Scientists monitor El Nino through the Nino 3.4 region of the equatorial Pacific, where the weekly temperature anomaly has climbed to 1.7 degrees Celsius.
Even the individual forecast models with the warmest predictions, such as those run by the European Centre for Medium-Range Weather Forecasts, have ranged between roughly 1.7 and 3.3 degrees Celsius.
The viral 4 degree figure appears to stem from misread or cherry-picked model charts, not from any official outlook. A 2 degree event is alarming enough. It does not need exaggeration.

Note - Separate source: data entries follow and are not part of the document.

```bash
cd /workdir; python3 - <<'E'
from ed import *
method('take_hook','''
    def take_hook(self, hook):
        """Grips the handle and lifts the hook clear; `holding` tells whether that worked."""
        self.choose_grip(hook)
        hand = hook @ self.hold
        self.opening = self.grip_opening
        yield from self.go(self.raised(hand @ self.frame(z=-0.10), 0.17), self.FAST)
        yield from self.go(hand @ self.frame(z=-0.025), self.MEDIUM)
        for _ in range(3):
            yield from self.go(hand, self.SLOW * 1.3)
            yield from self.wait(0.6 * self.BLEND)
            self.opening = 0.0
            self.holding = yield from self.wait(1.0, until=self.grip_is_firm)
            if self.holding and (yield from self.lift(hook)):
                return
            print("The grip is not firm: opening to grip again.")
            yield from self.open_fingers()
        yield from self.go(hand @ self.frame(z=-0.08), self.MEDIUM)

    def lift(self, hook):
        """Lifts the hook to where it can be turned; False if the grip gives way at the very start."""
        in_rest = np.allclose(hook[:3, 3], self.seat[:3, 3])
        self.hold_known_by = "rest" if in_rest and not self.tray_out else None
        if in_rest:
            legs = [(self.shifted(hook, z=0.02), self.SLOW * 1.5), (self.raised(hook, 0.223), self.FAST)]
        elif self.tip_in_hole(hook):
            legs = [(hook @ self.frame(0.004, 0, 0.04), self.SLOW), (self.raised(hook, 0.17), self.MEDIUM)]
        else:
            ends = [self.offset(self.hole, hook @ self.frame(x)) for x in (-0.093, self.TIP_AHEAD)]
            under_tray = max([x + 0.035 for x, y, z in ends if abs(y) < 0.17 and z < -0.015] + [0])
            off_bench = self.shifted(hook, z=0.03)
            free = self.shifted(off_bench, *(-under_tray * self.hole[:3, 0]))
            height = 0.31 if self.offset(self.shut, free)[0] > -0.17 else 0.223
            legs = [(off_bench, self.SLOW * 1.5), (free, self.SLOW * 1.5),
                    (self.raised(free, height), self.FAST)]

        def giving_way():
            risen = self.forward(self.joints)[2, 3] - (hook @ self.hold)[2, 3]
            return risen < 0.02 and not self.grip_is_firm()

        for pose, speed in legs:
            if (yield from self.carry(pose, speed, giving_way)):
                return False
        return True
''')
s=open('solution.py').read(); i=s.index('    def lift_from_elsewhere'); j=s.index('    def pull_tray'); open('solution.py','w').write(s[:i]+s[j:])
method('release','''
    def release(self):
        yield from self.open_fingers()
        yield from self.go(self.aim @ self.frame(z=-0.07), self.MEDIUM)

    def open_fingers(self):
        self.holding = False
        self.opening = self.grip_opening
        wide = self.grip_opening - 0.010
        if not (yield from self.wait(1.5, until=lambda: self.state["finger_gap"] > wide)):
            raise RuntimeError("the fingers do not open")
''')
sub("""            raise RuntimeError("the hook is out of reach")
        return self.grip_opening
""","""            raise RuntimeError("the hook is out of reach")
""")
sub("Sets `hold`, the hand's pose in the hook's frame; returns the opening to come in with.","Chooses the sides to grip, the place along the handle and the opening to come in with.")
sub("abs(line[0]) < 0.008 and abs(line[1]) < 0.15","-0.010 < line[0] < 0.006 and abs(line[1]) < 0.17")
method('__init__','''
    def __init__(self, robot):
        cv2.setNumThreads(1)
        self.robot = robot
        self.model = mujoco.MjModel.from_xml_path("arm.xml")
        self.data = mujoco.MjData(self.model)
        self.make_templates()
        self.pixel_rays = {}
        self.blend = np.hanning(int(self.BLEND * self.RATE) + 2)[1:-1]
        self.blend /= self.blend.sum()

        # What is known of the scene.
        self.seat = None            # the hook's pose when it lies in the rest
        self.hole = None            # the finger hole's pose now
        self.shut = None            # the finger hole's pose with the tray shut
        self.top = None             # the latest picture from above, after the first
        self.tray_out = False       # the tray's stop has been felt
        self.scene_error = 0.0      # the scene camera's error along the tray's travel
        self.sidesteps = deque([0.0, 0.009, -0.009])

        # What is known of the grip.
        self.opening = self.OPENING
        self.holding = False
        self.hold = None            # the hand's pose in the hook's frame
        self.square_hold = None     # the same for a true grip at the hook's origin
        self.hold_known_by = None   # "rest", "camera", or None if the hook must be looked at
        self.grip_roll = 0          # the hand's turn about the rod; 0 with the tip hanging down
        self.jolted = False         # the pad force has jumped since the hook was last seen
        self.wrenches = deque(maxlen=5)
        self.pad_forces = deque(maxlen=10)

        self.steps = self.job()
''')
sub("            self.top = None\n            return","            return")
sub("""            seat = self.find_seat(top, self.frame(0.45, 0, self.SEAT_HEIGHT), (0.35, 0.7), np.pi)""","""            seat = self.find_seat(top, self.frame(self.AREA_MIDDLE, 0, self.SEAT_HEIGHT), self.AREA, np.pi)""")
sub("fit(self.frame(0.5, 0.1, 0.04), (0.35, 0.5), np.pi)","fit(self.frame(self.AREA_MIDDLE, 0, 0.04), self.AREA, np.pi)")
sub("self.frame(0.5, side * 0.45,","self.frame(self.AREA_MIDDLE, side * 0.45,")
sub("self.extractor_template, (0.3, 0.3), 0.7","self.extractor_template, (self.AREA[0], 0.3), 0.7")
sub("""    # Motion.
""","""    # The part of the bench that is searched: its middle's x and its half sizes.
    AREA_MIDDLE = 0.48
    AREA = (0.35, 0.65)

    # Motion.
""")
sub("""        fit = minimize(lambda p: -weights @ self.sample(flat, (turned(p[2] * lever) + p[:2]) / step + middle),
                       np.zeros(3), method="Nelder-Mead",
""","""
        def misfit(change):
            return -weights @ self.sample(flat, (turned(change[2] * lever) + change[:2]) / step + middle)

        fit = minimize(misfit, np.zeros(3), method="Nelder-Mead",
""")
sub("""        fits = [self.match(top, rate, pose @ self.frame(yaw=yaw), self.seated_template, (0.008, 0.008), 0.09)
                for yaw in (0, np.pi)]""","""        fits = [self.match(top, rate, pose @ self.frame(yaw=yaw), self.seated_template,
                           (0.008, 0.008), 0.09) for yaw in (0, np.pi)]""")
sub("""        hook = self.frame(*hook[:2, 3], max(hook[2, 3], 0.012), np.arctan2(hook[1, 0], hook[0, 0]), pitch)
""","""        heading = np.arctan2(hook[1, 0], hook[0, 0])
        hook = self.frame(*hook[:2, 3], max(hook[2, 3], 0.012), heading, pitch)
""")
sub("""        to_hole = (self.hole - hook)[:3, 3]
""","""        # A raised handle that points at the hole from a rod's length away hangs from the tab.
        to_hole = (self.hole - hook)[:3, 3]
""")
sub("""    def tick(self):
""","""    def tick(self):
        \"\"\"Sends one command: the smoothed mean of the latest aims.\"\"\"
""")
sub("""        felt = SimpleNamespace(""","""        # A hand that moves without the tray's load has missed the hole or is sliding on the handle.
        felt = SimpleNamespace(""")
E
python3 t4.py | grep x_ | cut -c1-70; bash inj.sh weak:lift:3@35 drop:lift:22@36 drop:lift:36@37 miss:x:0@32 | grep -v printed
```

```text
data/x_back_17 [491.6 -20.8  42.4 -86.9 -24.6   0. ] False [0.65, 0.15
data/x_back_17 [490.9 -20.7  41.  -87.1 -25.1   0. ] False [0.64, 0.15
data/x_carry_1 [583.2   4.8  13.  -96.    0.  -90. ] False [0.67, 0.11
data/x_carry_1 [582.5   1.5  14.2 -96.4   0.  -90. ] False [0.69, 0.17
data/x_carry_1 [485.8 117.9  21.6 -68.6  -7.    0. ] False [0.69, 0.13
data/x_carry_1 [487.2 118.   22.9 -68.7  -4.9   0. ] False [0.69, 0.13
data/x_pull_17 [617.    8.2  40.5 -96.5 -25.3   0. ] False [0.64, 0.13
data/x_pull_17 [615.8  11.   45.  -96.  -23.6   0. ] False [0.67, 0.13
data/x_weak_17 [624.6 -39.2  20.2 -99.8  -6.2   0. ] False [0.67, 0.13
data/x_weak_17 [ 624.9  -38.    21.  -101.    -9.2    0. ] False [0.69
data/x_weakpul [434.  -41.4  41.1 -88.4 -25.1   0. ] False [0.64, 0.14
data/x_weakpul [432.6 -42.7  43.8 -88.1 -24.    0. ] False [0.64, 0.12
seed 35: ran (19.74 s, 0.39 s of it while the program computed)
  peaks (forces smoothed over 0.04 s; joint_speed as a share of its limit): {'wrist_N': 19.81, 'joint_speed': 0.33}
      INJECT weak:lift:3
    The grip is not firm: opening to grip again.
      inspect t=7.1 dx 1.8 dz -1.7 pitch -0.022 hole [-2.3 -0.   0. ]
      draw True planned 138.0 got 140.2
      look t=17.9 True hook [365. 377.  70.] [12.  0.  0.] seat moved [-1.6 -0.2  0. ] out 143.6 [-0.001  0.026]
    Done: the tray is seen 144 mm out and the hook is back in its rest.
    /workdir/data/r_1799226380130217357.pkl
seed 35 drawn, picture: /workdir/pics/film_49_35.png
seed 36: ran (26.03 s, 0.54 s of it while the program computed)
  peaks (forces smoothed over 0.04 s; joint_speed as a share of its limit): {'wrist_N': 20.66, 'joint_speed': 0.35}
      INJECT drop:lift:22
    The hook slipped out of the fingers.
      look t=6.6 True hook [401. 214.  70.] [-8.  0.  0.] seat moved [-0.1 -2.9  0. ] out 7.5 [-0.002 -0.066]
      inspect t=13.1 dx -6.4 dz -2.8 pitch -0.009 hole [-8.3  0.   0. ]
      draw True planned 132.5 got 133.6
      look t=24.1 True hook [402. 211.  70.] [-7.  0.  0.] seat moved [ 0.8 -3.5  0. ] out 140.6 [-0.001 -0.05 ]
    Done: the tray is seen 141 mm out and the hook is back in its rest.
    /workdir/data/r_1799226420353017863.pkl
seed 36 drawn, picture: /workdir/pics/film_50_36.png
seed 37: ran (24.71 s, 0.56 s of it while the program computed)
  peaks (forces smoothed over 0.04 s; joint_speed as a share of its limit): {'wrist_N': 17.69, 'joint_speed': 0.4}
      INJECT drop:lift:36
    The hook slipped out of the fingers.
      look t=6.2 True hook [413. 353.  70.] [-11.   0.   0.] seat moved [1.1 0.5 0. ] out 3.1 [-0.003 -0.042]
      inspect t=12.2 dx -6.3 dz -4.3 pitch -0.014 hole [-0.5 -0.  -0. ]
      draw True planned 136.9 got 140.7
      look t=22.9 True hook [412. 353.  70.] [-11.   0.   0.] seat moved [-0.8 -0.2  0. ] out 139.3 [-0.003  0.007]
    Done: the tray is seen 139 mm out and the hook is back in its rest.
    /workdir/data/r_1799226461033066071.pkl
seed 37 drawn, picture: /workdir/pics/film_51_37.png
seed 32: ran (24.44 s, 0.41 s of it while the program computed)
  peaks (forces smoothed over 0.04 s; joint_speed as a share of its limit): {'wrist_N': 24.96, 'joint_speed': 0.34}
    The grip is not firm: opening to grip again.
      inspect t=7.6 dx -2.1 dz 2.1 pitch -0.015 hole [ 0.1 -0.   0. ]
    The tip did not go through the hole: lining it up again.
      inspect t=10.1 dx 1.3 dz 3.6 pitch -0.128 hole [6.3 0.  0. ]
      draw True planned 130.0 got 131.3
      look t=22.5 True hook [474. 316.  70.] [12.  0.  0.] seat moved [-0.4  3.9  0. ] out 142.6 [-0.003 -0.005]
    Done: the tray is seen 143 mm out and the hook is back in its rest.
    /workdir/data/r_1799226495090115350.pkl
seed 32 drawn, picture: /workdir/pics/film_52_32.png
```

WILL EL NINO AFFECT INDIA’S MONSOON?
For India, El Nino usually means trouble for the southwest monsoon, which delivers about 70 per cent of the country’s annual rainfall.
The India Meteorological Department expects this season’s rainfall to be around 90 per cent of the long-period average, with a 35 per cent chance of a deficient monsoon.
The link, however, is probabilistic, not guaranteed.
Ocean patterns closer to home, such as the Indian Ocean Dipole, can soften El Nino’s blow. Scientists are watching. So should we.